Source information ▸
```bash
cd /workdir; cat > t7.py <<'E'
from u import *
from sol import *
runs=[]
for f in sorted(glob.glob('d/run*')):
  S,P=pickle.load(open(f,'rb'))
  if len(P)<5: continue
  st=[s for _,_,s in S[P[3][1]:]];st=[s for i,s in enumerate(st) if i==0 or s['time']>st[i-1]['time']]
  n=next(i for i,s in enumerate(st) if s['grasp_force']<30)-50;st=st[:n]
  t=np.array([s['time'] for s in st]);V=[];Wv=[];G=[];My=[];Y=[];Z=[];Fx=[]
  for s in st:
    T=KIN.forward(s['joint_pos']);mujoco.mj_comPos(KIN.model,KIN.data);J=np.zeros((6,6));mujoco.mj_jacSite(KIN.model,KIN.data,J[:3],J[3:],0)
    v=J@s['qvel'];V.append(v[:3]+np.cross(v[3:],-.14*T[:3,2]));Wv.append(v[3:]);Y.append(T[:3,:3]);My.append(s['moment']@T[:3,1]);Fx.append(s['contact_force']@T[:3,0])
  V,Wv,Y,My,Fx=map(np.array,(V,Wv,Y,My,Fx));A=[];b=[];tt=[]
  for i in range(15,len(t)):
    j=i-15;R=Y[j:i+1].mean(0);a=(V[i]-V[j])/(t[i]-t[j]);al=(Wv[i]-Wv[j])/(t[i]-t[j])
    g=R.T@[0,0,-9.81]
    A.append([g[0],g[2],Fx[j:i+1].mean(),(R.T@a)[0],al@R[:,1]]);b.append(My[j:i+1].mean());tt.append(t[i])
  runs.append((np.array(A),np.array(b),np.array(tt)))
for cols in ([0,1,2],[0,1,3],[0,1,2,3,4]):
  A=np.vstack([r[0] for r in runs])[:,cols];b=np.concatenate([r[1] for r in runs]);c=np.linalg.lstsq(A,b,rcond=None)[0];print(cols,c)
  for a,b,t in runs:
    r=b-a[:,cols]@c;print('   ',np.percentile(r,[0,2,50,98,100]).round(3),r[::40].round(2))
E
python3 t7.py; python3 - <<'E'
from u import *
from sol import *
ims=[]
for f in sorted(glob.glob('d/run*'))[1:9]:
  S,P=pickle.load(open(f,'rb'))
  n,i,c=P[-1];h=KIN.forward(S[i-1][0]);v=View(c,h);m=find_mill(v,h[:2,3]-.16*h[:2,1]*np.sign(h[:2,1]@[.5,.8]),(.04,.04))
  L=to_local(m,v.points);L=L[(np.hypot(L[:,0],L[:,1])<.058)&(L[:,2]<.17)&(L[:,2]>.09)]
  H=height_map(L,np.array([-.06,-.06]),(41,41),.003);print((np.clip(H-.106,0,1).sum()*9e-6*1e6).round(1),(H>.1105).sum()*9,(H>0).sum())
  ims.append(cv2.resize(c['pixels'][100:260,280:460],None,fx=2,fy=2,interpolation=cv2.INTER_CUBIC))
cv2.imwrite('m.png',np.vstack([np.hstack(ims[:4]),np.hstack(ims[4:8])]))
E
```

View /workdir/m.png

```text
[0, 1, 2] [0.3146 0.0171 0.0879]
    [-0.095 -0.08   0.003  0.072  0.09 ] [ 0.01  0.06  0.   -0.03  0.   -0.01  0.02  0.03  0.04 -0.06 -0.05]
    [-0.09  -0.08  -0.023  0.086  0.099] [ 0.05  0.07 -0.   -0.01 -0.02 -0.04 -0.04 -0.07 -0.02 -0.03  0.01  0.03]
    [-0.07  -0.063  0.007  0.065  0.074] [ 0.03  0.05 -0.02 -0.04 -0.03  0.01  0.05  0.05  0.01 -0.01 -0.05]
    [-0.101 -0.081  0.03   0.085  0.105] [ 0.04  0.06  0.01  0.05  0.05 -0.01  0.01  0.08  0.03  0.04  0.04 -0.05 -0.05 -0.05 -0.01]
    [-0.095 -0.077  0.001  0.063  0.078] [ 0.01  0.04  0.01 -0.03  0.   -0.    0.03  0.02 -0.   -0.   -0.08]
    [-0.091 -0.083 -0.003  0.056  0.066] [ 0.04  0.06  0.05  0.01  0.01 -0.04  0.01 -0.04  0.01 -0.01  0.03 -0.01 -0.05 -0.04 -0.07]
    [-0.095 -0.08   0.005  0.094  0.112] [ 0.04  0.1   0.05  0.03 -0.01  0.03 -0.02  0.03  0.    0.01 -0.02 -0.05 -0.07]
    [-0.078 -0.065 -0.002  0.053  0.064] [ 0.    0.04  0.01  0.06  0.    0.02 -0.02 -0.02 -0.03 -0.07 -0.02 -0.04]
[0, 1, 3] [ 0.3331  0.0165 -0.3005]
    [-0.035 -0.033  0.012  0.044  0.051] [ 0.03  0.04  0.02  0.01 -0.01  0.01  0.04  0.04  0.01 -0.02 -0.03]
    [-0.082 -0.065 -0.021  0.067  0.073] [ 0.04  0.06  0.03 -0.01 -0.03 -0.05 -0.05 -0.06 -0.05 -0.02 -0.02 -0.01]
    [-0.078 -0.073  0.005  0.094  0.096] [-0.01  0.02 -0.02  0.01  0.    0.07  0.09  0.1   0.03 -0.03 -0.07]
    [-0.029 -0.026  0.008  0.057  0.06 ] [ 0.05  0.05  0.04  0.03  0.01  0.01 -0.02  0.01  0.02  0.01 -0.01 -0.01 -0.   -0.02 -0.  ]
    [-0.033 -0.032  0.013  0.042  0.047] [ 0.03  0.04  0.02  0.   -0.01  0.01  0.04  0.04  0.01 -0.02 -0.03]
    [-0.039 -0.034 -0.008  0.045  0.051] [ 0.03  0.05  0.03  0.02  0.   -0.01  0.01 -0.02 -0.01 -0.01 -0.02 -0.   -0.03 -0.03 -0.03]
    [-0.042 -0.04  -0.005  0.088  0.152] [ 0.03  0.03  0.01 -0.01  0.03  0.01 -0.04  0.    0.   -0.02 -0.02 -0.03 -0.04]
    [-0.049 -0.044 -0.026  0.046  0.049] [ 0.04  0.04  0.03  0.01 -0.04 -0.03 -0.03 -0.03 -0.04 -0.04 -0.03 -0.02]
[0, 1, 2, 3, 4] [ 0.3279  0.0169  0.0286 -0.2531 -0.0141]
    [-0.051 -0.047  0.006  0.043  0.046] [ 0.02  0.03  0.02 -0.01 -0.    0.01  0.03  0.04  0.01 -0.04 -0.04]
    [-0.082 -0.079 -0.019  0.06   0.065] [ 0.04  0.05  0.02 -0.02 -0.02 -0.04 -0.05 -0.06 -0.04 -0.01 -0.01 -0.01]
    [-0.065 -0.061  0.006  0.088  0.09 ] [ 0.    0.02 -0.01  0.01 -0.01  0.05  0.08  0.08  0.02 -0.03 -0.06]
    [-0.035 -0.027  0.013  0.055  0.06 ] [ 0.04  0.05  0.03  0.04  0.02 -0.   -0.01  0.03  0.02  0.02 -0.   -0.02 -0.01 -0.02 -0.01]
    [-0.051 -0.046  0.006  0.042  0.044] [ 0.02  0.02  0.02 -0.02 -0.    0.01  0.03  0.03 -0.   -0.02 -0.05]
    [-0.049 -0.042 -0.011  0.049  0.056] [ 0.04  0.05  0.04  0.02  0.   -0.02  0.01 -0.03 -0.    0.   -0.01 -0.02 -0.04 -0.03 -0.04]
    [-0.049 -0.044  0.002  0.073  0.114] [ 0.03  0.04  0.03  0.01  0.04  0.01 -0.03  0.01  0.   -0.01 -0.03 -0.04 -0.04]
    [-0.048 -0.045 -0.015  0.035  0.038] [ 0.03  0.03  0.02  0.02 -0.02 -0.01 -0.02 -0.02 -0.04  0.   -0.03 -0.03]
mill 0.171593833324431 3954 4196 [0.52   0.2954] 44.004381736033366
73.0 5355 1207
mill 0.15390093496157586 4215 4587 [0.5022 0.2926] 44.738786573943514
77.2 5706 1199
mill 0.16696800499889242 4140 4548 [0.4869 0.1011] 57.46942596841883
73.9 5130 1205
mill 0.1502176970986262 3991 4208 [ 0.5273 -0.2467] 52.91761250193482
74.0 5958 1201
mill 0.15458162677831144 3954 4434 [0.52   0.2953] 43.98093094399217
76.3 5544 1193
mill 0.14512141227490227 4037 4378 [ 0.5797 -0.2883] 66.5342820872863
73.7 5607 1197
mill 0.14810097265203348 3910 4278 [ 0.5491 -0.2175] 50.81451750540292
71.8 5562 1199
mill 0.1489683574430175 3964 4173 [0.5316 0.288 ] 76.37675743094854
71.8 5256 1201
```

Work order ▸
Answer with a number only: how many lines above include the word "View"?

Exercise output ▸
2